I'm impulsive. As hell, actually. It's the Lambert family stench of "out-of-control" and "I don't give a fuck" mentality that has destroyed, quite literally, generations of us. Correctly termed, however, it's called bipolar disorder, and furthermore, we are rapid-cycling crazy folks. I've seen what this did very suddenly to two wonderful people that I should have had the opportunity to know and love and be loved by before shit went to hell. 13 long years without my dad in my life...due to a spiteful mother, of course, who took literally the phrase, "If I can't have you, no one will." That's no dad, no grandmother, no two uncles and an aunt with families of their own and cousins galore, and grandfather...well he called prison home for right at 20 years. In a nutshell, I rescue my younger sister and get two lousy ass years filled with, "You'd be so different if I'd raised you." and "You're just like your mother." I might add that I am in no way or fashion like her, except that she and I both bleed, only she bleeds battery acid.

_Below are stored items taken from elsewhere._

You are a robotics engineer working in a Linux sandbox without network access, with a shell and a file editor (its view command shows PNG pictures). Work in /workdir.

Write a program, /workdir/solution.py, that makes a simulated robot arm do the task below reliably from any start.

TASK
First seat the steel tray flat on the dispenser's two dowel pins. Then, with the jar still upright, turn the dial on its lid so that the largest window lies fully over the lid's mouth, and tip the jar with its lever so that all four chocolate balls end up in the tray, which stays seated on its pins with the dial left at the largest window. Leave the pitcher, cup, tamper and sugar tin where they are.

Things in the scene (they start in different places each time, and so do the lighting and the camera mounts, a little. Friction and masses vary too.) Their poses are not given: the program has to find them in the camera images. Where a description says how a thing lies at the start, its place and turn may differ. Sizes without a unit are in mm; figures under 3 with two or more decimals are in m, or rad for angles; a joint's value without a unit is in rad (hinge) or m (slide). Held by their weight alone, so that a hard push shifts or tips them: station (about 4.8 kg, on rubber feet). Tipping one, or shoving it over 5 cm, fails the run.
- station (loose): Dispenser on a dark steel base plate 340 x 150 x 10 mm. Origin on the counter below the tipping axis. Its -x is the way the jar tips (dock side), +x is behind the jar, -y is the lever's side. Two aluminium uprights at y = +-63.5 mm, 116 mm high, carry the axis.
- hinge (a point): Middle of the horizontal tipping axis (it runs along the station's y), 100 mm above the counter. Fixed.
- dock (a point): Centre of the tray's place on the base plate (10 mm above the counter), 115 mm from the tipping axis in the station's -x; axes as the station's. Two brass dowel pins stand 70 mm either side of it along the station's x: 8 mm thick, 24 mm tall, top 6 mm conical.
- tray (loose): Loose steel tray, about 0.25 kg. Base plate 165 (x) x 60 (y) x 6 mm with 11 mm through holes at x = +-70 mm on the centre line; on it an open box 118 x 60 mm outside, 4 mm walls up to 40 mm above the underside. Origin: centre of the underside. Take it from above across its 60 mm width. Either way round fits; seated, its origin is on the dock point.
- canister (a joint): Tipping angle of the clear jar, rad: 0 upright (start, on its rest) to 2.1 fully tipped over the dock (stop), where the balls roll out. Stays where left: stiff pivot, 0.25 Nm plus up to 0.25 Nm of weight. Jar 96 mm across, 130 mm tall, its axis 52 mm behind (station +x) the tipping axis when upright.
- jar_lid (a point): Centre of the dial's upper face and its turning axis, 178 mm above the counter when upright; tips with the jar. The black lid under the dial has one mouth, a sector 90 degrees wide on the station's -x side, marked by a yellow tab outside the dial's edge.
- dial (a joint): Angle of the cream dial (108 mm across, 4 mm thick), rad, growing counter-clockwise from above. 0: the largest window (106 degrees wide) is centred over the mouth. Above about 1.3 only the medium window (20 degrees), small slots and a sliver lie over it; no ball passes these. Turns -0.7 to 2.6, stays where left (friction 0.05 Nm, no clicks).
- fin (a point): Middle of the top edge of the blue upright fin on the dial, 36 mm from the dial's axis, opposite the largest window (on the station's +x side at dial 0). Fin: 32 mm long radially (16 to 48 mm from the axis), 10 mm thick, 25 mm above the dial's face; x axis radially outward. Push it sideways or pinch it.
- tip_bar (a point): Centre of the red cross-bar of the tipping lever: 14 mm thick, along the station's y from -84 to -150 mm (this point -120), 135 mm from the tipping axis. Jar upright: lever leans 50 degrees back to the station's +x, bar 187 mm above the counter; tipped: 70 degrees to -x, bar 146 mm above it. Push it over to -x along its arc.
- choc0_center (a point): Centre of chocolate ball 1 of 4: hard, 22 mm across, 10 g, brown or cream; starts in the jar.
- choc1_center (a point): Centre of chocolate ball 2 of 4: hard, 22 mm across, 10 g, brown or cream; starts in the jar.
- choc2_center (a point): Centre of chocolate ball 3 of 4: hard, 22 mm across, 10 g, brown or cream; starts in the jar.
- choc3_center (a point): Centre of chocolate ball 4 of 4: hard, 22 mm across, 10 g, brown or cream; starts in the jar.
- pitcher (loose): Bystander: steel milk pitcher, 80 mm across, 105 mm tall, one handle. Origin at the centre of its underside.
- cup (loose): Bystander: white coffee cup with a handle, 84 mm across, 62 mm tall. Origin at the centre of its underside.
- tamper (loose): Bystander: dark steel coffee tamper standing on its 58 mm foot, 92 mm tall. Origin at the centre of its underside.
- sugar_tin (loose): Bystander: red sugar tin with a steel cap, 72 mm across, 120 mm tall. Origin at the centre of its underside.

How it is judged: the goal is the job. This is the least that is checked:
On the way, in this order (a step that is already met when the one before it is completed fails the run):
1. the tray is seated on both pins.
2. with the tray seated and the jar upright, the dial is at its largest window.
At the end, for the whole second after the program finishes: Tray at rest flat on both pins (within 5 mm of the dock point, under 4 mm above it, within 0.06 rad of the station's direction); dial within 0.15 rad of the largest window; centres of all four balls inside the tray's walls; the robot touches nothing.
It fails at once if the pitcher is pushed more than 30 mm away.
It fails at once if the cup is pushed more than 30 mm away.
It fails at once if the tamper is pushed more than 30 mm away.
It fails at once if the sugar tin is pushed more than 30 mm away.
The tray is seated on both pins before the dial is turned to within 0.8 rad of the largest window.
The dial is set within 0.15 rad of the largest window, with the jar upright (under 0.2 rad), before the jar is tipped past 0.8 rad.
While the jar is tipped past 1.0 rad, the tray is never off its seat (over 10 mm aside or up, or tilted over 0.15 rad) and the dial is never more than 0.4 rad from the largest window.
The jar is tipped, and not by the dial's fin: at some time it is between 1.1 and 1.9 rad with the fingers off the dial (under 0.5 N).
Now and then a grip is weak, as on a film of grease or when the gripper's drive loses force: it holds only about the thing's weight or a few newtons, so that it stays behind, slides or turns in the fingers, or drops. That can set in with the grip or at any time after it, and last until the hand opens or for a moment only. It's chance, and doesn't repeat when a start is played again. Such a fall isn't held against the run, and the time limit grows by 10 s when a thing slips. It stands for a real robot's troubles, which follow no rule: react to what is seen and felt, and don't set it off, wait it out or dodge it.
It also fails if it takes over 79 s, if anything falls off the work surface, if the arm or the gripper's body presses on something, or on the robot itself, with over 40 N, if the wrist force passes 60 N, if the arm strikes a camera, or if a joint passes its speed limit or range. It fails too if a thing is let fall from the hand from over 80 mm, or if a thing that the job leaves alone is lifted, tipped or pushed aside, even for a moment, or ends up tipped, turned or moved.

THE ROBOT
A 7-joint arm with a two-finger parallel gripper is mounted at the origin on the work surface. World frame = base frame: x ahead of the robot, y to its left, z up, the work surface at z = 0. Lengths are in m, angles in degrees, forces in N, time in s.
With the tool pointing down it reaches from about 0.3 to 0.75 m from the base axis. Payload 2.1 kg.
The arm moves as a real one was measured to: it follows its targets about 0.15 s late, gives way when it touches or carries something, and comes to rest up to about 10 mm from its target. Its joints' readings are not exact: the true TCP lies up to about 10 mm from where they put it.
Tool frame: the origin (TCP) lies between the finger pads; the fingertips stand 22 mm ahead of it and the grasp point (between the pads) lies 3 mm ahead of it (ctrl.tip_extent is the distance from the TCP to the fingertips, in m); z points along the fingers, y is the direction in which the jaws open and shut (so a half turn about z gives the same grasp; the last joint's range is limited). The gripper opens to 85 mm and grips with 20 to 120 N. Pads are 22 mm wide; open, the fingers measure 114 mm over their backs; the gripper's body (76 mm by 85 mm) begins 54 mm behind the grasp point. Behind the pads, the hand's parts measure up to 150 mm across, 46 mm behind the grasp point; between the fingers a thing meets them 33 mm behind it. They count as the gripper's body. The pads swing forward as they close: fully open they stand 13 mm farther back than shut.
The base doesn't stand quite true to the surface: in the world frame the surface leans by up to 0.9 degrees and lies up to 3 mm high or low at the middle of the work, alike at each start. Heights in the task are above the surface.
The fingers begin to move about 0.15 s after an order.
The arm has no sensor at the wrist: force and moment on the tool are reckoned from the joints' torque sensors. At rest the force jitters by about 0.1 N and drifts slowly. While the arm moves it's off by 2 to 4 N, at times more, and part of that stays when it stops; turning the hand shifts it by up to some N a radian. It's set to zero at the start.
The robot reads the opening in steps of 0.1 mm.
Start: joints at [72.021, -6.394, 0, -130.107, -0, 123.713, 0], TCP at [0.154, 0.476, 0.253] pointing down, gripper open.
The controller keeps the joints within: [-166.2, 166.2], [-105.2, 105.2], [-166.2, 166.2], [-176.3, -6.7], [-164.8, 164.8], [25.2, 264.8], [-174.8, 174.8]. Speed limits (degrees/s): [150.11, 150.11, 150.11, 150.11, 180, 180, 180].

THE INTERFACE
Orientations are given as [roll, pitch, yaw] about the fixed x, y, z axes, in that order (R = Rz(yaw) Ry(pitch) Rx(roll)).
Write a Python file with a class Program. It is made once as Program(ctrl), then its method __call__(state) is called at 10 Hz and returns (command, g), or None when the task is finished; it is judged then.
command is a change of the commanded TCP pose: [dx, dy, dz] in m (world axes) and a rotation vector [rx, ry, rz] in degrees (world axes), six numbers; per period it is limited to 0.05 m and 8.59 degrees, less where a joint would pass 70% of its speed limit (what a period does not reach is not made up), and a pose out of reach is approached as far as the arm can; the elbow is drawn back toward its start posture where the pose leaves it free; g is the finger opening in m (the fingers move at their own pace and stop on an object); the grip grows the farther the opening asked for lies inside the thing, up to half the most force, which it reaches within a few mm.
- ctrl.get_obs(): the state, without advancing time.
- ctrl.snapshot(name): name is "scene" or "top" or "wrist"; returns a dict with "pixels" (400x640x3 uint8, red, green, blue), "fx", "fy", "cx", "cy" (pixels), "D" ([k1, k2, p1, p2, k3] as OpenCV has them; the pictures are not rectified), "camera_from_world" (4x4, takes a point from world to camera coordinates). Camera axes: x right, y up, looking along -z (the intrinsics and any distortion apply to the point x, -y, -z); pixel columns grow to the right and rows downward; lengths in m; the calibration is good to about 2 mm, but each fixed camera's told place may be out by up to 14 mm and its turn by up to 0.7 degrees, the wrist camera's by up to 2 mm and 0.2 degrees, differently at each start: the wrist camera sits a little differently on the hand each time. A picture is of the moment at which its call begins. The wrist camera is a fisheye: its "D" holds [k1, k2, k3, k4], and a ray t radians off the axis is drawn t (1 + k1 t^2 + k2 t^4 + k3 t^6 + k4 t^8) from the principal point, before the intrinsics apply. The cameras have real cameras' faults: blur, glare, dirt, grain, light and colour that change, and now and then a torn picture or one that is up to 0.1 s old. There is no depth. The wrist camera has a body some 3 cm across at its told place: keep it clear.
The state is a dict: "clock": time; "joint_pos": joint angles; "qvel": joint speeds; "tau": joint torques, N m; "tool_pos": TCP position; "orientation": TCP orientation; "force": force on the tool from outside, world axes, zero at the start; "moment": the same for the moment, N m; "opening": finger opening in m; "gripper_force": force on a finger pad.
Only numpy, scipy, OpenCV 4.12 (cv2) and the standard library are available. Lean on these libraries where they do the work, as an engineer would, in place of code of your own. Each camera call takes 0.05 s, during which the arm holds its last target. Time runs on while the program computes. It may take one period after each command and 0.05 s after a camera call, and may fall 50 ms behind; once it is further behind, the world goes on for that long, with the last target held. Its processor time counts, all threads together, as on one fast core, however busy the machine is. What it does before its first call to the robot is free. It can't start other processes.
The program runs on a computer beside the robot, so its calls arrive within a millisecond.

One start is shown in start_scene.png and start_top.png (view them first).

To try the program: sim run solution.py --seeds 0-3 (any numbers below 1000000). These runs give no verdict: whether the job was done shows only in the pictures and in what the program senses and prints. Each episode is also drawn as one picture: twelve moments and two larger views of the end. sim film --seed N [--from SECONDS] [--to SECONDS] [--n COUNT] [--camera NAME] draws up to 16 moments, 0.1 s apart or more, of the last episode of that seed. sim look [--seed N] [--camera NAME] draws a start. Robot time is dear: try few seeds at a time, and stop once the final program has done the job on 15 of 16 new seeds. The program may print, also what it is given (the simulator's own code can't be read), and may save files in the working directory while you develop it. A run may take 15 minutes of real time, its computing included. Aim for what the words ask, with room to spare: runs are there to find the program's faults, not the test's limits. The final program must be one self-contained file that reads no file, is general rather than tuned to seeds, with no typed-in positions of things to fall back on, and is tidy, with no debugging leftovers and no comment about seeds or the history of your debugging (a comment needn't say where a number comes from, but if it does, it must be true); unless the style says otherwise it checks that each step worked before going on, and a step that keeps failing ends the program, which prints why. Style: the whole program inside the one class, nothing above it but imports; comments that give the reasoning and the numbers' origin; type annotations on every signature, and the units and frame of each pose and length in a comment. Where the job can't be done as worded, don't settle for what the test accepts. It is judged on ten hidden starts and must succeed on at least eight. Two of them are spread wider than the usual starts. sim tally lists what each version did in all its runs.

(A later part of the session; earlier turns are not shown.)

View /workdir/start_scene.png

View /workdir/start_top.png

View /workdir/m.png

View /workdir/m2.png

And then bam...gone. And then bam...almost two months later...the grandmother I never knew...gone. Both suicide. And the lovely mother..."Stephanie, I'd searched the obituaries for years hoping to find that man's name there. I don't care."
I had it alright for a short two months. And then little by little, everyone irritated me, and I had to stay busy all the time, and I couldn't tolerate any mental downtime lest I punch a hole in the wall everytime my favorite movies were made fun of or had to sit through another movie I hated, because my movies were stupid and everyone's elses made sense or had plot. Diagnosed with the same disorder. Meds. Switch. Test. Check. Switch again. "Take your meds today?" "You're overreacting." "Oh, stop being so dramatic." "It isn't that bad." "Damn. Did your Dad's death fuck you up that bad?"
Eventually anger was all I had. And rage isn't easily controlled, and it hardly subsides long enough to get your bearings. Suddenly Dad and Grandma had taken the better way out of this shit of a life. But could I look at my, at the time, daughter and do the same to her that had so destroyed me? Absolutely not. So they'd escaped, and I was stuck to deal with shit that I was bewildered by. Not even another child deadened the whatever it was I felt at the time.
I was puking 5-10 times a day, working out 4 hours a day, and then drugs came a calling. Now I have to say here, that I've been clean since:
October 17, 2004
I don't want to screw that up. I'm proud of that.
But don't force me to face my demons and my pain and my emotions before I'm ready, because I can make no guarantees that it would stay that way. Nor can I make any guarantees that I wouldn't lose it just like my father. I know he was in pain, and he didn't make it. My grandmother was in pain, and she didn't make it. I finally want to make it...don't drive me to that end. I'm trying, and I expect the others to try also.
The one thing that people never realize, but should, because it's the most important part of a person who's trying to change for the better...
Listen for it...because it's not nor has it ever been that difficult a concept.
If you want your loved one to think/behave different...better...everyone has to change. There are things said that trigger certain automatic and conditioned responses from people like me. Think small...then go big. Make a list, prioritize it, and then ONLY the top 10% to bitch/complain/gripe about...the entire list is not up for nagging.
If you've made it this far, you get an award and my appreciation. I'm calm now.